Penn State vs. Gunwalker: Warped Priorities?
The victims — including children — of Fast and Furious are dead.
November 16, 2011 - 12:00 am
In one of the most repulsive scandals in college history, former Penn State assistant football coach Jerry Sandusky has been charged with 40 counts of sexually abusing eight boys over a 15-year period, some of them as young as seven. Sandusky is alleged to have used a charity he founded to help disadvantaged boys, the Second Mile Foundation, to find his victims in assaults that occurred between 1994 and 2009.
The American public, and the media in particular, is sickened by these charges and has reveled in the opportunity to destroy the perverse and their enablers in this scandal.

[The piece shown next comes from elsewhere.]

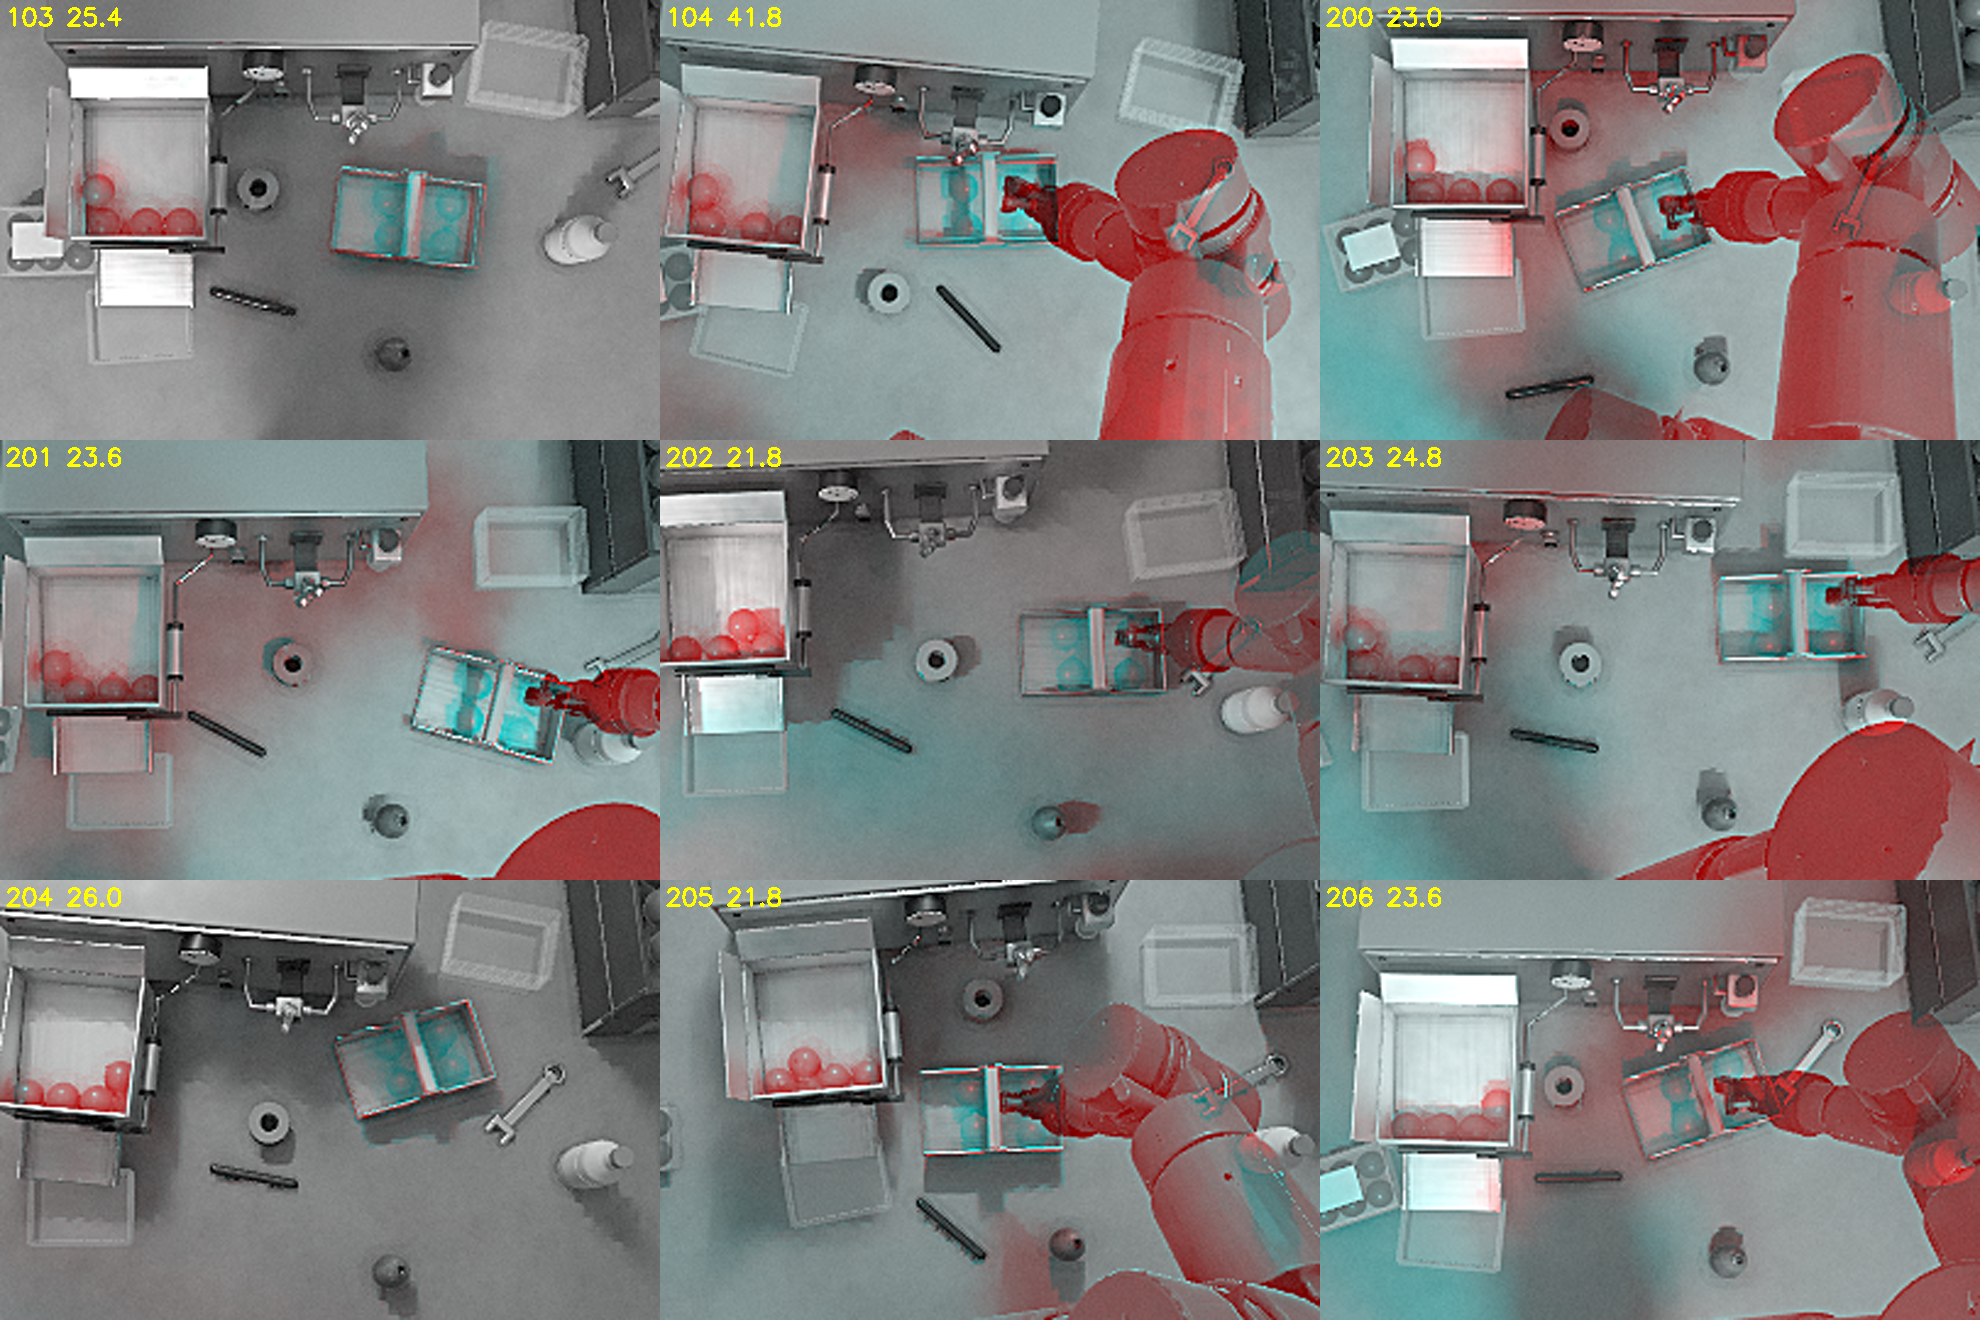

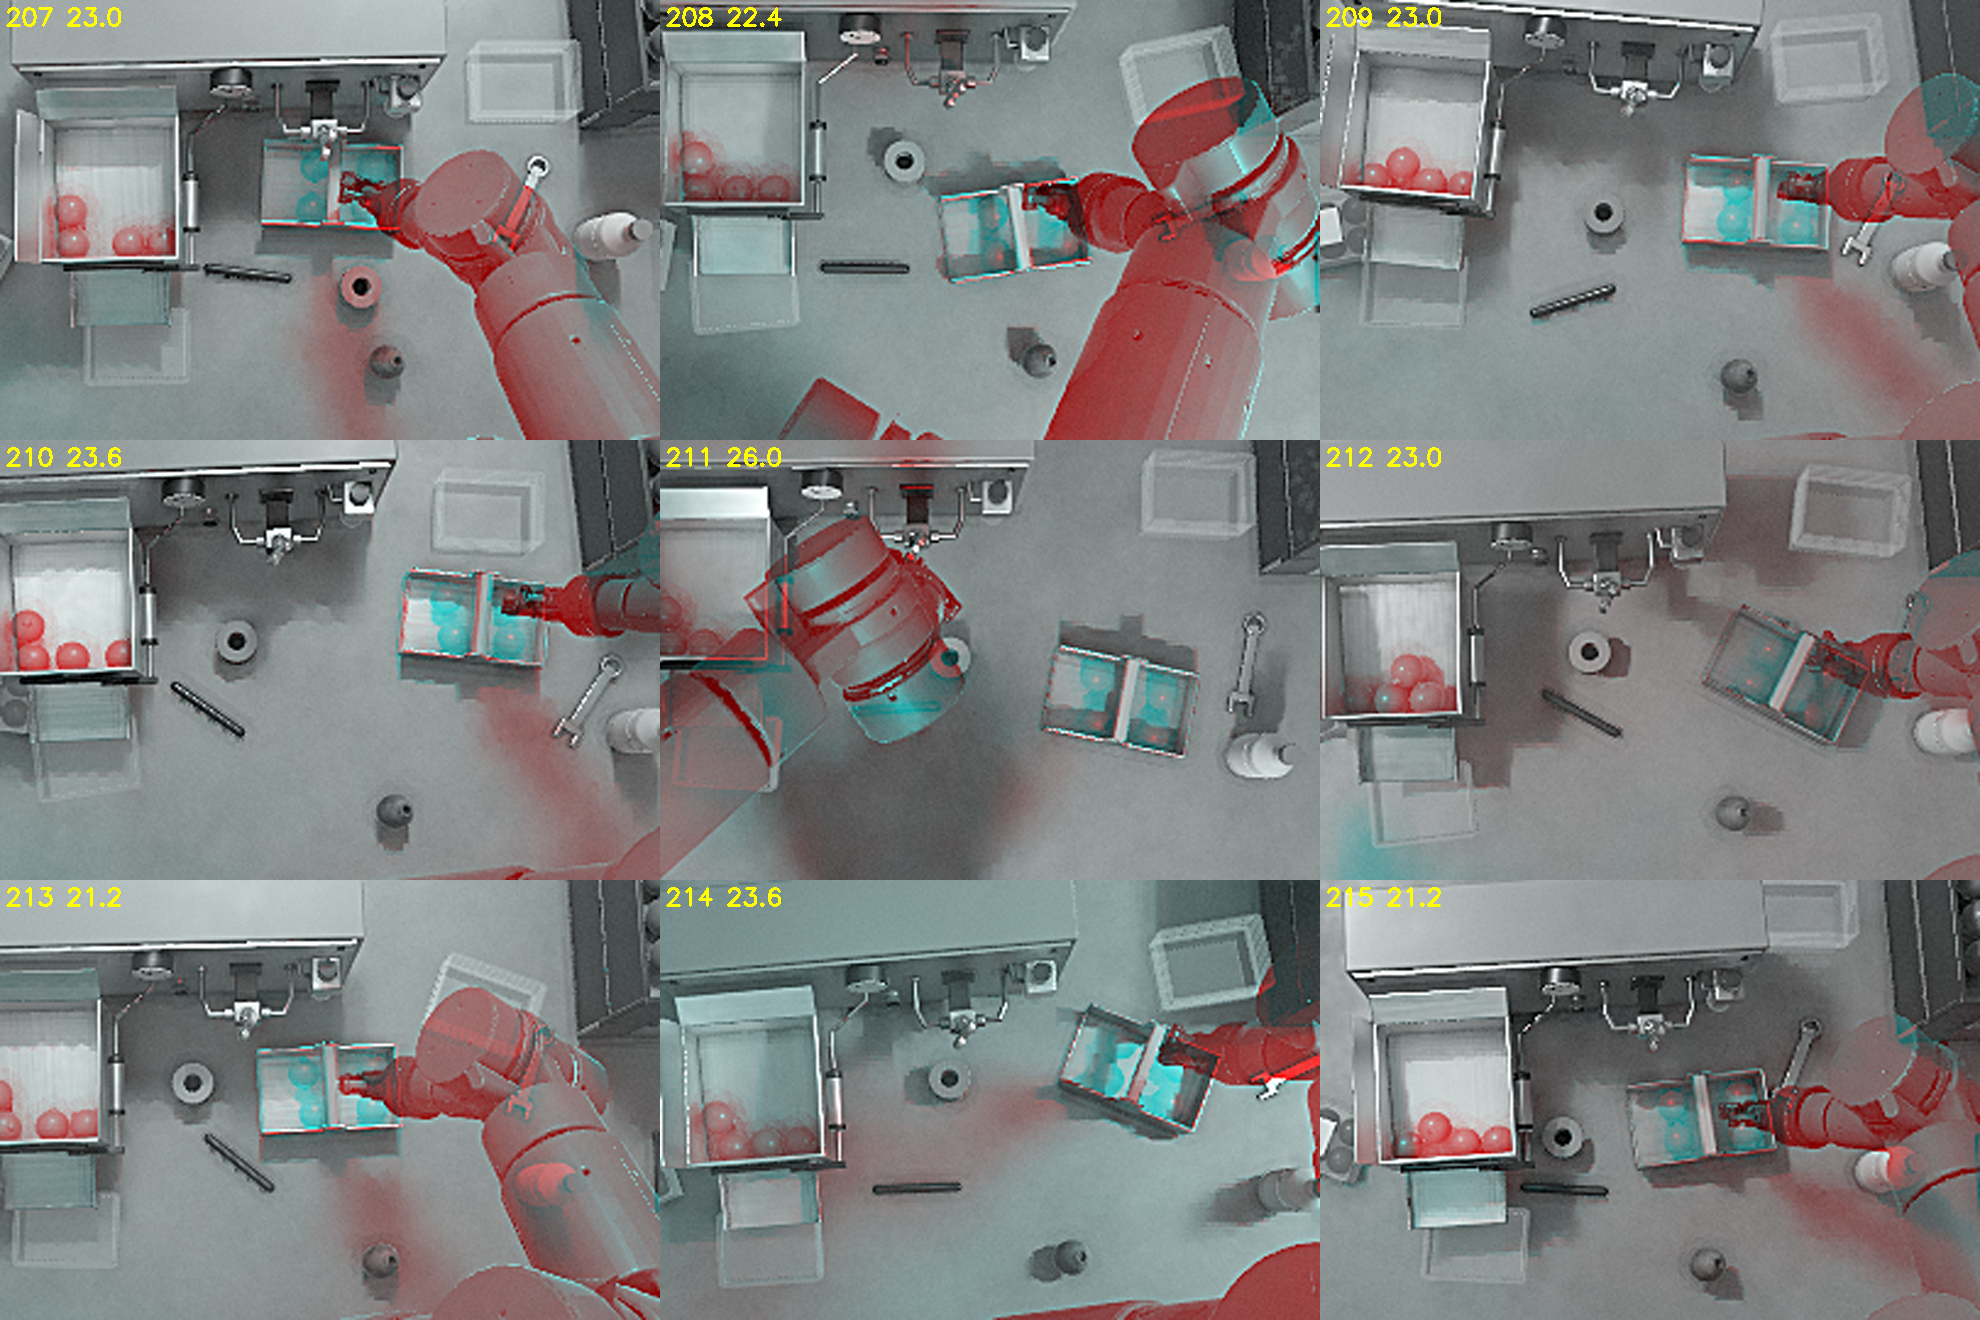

Yet Elisabeth Meinecke, deputy managing editor of Townhall.com, has noticed that the public and media outcry regarding the abuse of these eight children is almost entirely absent from a concurrent scandal of far greater magnitude:
But across the news cycle, this cry for accountability seemed to vanish when applied to a similar situation in the political world, a place where a program cost someone his life and responsibility always seemed to be the job of someone else.
Operation Fast and Furious, as Townhall’s Katie Pavlich has documented, was a program under the Department of Justice from 2009 to 2010. Its mismanagement and corruption cost at least 200 Mexicans their lives, as well as the life of a U.S. border agent. That is a hefty body count. Yet Attorney General Eric Holder, in that position from 2009 till now, has claimed he knew nothing of it till 2011 (and his story has changed at least once on when the program was brought to his attention). He has refused to apologize to the border agent’s family.
There hasn’t been a grand cleaning of house sweep that people are hinting could happen in the Penn State situation. There were a couple reassignments. In fact, a few people got a promotion. One guy, the acting ATF director, got a demotion but remained in the Justice Department. The U.S. Attorney for Arizona resigned.
The cries for Eric Holder’s resignation have been limited to the NRA and a few members of Congress. They have not dominated the court of public opinion.
But shouldn’t Holder be just as guilty by the standards people are using to judge Joe Paterno?
This does not amount to any minimization of Penn State’s scandal: Meinecke’s observation of accountability is entirely valid.
Operation Fast and Furious saw a multi-agency federal task force send more than 2,000 guns to the Sinaloa drug cartel, in just one of ten alleged gunwalking programs in five states run by the federal government. Mexican Attorney General Marisela Morales has claimed that weapons traced to Operation Fast and Furious have been traced to the homicides of 200 Mexican citizens.